In InverWorld, Inc. et al. V. Commissioner (71 TCM CCH 3231, reaffirmed 73 TCM CCH 2777), the U.S. Tax Court addressed the major perils facing foreign taxpayers who fail to file U.S. income tax returns by denying their deductions. The Tax Court also described the circumstances under which the activities of an agent give rise to U.S. taxation. Generally, activities that are regular, substantial and continuous are found to constitute doing business through an office in the U.S. As such, effectively connected income can include foreign inventory sales attributable to a U.S. office, unless a foreign office materially participates. A false sense of security existed, based on regulatory exceptions that disregarded dependent agent activities in the U.S. under certain circumstances.

These exceptions applied where the dependent agent did not have, and did not exercise, the authority to conclude contracts in the name of its foreign principal or did not have a stock of goods from which orders were filled.
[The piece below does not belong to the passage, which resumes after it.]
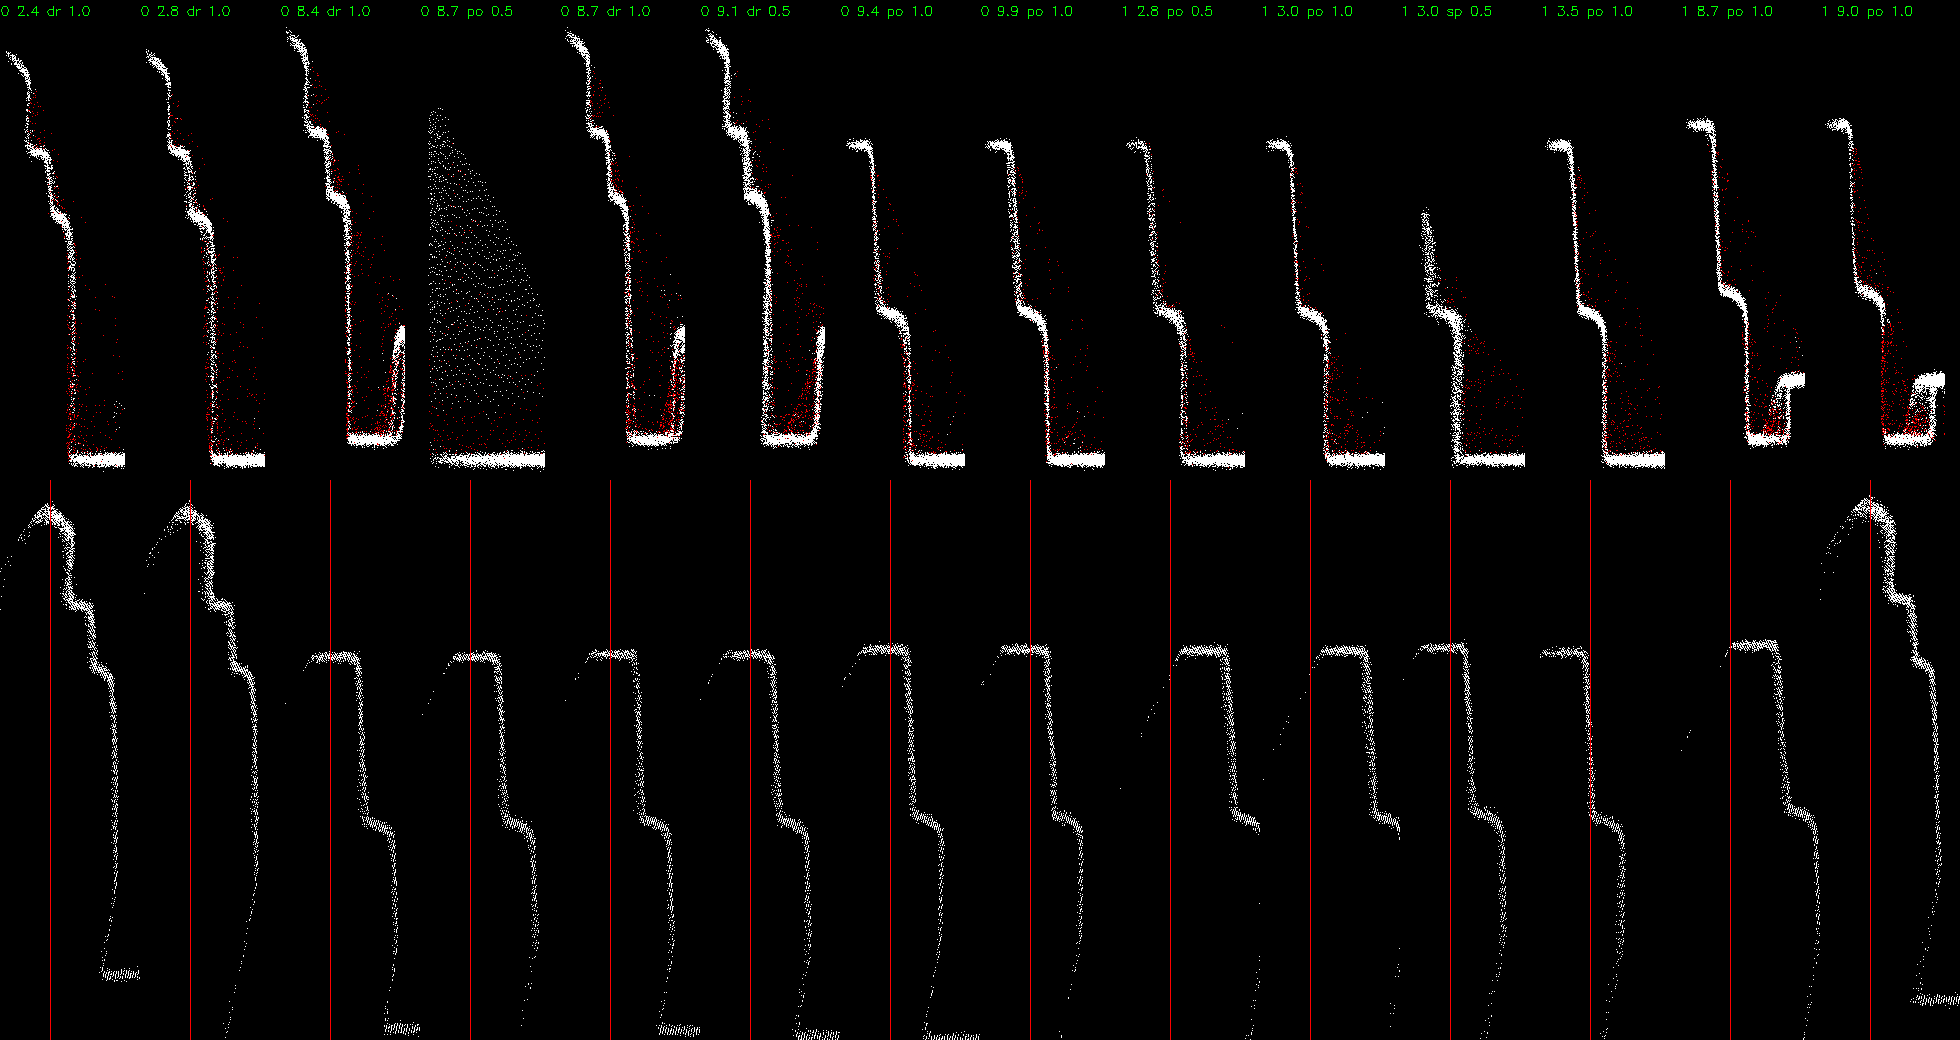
The decision in InverWorld, Inc. concluded that no matter what legal formalities are given to inter-company agreements, economic dependency alone can be sufficient to trigger income recognition of the agent's activities in the U.S. Once income recognition is found to exist, the reallocation of income rules applicable to related taxpayers will apply. It is at that point that transfer pricing rules must be followed. These rules are far from being an exact science and their interpretation often leads to conflict between taxing jurisdictions. Perhaps the solution would be for countries to agree on a predetermined profit allocation percentage, depending on the business activities of the taxpayers.

InverWorld, Inc. also addressed the rules for pricing inter-company services. It upheld the regulations that require arm's length charges for services provided by members of a controlled group. The regulations provide that such charges must be equal to the expenses incurred in rendering services in situations where the services do not constitute an integral part of the parties. A service provider in the U.S. must recognize income in excess of its costs where:

  1. either the service provider or the related beneficiary of the services to one or more unrelated parties;
  2. the service provider renders services to one or more related parties as one of its principal activities;
  3. the service provider is peculiarly capable of rendering the services and such services are a principal element in the operation of the recipient; or
  4. the recipient has received benefit of a substantial amount from one or more related parties during the taxable year.

The conclusion to be drawn from InverWorld, Inc. is that foreign taxpayers should not assign too many of the responsibilities and functions of their overall business activities to the U.S. if they wish to avoid U.S. taxation. They should also consider filing Protective U.S. Income Tax Returns to disclose business nexus. Finally, they must maintain contemporaneous inter-company pricing documentation to support their worldwide profit allocations.